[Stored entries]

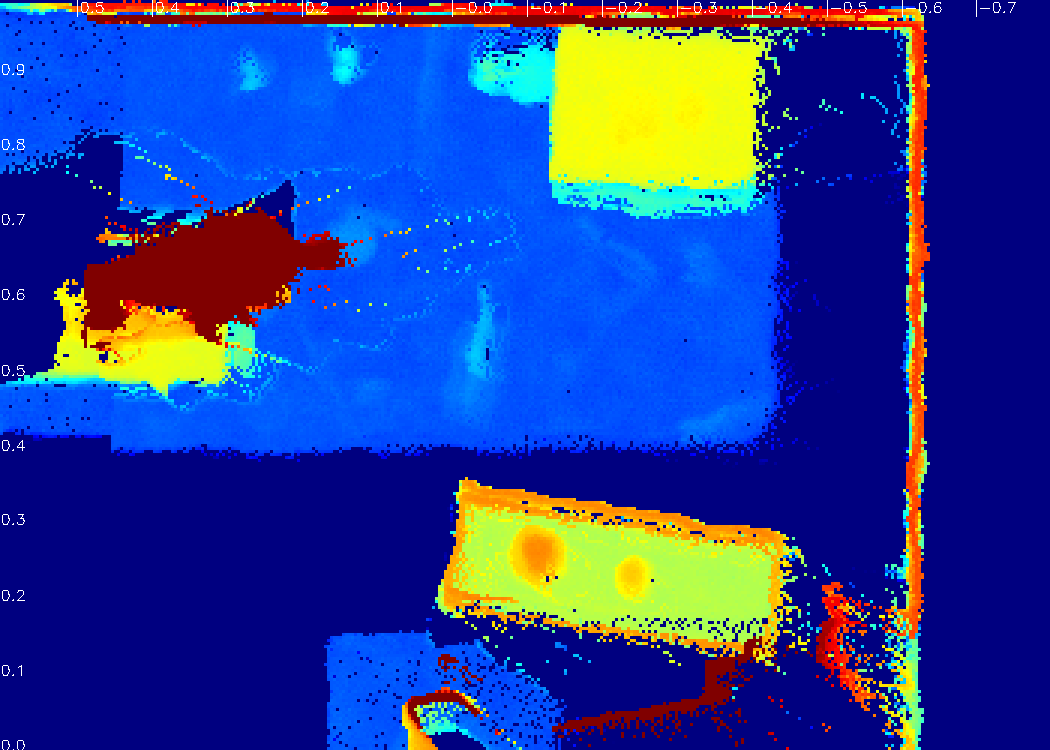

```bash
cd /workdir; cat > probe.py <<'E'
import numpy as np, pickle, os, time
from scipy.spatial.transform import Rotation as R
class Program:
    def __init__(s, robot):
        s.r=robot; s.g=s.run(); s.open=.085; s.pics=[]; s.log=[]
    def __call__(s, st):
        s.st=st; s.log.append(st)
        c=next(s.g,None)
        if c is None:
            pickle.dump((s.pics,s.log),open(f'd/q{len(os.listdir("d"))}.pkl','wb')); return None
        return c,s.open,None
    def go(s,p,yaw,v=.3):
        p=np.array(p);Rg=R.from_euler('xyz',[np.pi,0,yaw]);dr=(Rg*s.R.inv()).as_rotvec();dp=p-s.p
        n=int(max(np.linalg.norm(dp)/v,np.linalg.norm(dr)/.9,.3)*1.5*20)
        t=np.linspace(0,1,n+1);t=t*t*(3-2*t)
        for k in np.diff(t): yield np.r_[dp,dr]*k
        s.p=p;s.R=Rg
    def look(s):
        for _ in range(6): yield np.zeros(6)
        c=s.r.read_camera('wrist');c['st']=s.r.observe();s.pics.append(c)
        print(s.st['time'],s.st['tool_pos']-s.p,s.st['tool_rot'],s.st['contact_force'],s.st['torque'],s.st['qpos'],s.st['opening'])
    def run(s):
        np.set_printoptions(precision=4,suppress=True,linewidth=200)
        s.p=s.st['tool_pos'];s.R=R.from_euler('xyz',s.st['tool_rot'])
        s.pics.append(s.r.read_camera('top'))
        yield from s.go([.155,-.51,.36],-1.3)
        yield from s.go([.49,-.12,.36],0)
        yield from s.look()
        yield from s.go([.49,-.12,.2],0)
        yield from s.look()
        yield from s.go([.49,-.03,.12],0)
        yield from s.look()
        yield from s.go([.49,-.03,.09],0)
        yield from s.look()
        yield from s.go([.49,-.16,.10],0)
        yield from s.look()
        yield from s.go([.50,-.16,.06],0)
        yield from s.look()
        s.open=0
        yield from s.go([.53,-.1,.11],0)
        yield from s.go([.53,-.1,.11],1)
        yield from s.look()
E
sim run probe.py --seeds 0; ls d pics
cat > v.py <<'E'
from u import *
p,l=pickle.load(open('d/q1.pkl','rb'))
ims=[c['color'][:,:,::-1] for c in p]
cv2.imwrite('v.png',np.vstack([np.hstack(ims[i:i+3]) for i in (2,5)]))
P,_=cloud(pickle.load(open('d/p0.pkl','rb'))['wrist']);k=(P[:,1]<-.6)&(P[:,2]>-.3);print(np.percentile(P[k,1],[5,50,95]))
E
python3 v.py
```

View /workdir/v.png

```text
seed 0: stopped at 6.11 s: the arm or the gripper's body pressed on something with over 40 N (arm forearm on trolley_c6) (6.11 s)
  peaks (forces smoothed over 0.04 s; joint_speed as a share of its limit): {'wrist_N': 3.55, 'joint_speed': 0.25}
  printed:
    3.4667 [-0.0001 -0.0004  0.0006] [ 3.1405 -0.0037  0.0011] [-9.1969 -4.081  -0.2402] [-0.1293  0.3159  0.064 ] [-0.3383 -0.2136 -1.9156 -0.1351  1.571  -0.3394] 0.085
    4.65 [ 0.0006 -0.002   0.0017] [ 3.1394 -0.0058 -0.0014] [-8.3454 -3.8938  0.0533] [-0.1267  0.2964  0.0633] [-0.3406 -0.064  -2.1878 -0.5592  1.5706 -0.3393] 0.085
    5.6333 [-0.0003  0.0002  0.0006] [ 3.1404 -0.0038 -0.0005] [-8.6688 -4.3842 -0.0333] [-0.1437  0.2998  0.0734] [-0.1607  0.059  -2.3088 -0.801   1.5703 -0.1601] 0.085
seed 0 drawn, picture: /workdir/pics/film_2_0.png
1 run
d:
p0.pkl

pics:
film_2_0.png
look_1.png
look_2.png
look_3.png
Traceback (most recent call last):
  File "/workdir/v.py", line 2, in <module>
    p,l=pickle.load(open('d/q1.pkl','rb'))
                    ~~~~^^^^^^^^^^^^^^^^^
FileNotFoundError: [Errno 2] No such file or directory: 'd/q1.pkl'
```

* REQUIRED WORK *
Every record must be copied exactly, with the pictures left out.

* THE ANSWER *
```bash
cd /workdir; cat > probe.py <<'E'
import numpy as np, pickle, os, time
from scipy.spatial.transform import Rotation as R
class Program:
    def __init__(s, robot):
        s.r=robot; s.g=s.run(); s.open=.085; s.pics=[]; s.log=[]
    def __call__(s, st):
        s.st=st; s.log.append(st)
        c=next(s.g,None)
        if c is None:
            pickle.dump((s.pics,s.log),open(f'd/q{len(os.listdir("d"))}.pkl','wb')); return None
        return c,s.open,None
    def go(s,p,yaw,v=.3):
        p=np.array(p);Rg=R.from_euler('xyz',[np.pi,0,yaw]);dr=(Rg*s.R.inv()).as_rotvec();dp=p-s.p
        n=int(max(np.linalg.norm(dp)/v,np.linalg.norm(dr)/.9,.3)*1.5*20)
        t=np.linspace(0,1,n+1);t=t*t*(3-2*t)
        for k in np.diff(t): yield np.r_[dp,dr]*k
        s.p=p;s.R=Rg
    def look(s):
        for _ in range(6): yield np.zeros(6)
        c=s.r.read_camera('wrist');c['st']=s.r.observe();s.pics.append(c)
        print(s.st['time'],s.st['tool_pos']-s.p,s.st['tool_rot'],s.st['contact_force'],s.st['torque'],s.st['qpos'],s.st['opening'])
    def run(s):
        np.set_printoptions(precision=4,suppress=True,linewidth=200)
        s.p=s.st['tool_pos'];s.R=R.from_euler('xyz',s.st['tool_rot'])
        s.pics.append(s.r.read_camera('top'))
        yield from s.go([.155,-.51,.36],-1.3)
        yield from s.go([.49,-.12,.36],0)
        yield from s.look()
        yield from s.go([.49,-.12,.2],0)
        yield from s.look()
        yield from s.go([.49,-.03,.12],0)
        yield from s.look()
        yield from s.go([.49,-.03,.09],0)
        yield from s.look()
        yield from s.go([.49,-.16,.10],0)
        yield from s.look()
        yield from s.go([.50,-.16,.06],0)
        yield from s.look()
        s.open=0
        yield from s.go([.53,-.1,.11],0)
        yield from s.go([.53,-.1,.11],1)
        yield from s.look()
E
sim run probe.py --seeds 0; ls d pics
cat > v.py <<'E'
from u import *
p,l=pickle.load(open('d/q1.pkl','rb'))
ims=[c['color'][:,:,::-1] for c in p]
cv2.imwrite('v.png',np.vstack([np.hstack(ims[i:i+3]) for i in (2,5)]))
P,_=cloud(pickle.load(open('d/p0.pkl','rb'))['wrist']);k=(P[:,1]<-.6)&(P[:,2]>-.3);print(np.percentile(P[k,1],[5,50,95]))
E
python3 v.py
```

View /workdir/v.png

```text
seed 0: stopped at 6.11 s: the arm or the gripper's body pressed on something with over 40 N (arm forearm on trolley_c6) (6.11 s)
  peaks (forces smoothed over 0.04 s; joint_speed as a share of its limit): {'wrist_N': 3.55, 'joint_speed': 0.25}
  printed:
    3.4667 [-0.0001 -0.0004  0.0006] [ 3.1405 -0.0037  0.0011] [-9.1969 -4.081  -0.2402] [-0.1293  0.3159  0.064 ] [-0.3383 -0.2136 -1.9156 -0.1351  1.571  -0.3394] 0.085
    4.65 [ 0.0006 -0.002   0.0017] [ 3.1394 -0.0058 -0.0014] [-8.3454 -3.8938  0.0533] [-0.1267  0.2964  0.0633] [-0.3406 -0.064  -2.1878 -0.5592  1.5706 -0.3393] 0.085
    5.6333 [-0.0003  0.0002  0.0006] [ 3.1404 -0.0038 -0.0005] [-8.6688 -4.3842 -0.0333] [-0.1437  0.2998  0.0734] [-0.1607  0.059  -2.3088 -0.801   1.5703 -0.1601] 0.085
seed 0 drawn, picture: /workdir/pics/film_2_0.png
1 run
d:
p0.pkl

pics:
film_2_0.png
look_1.png
look_2.png
look_3.png
Traceback (most recent call last):
  File "/workdir/v.py", line 2, in <module>
    p,l=pickle.load(open('d/q1.pkl','rb'))
                    ~~~~^^^^^^^^^^^^^^^^^
FileNotFoundError: [Errno 2] No such file or directory: 'd/q1.pkl'
```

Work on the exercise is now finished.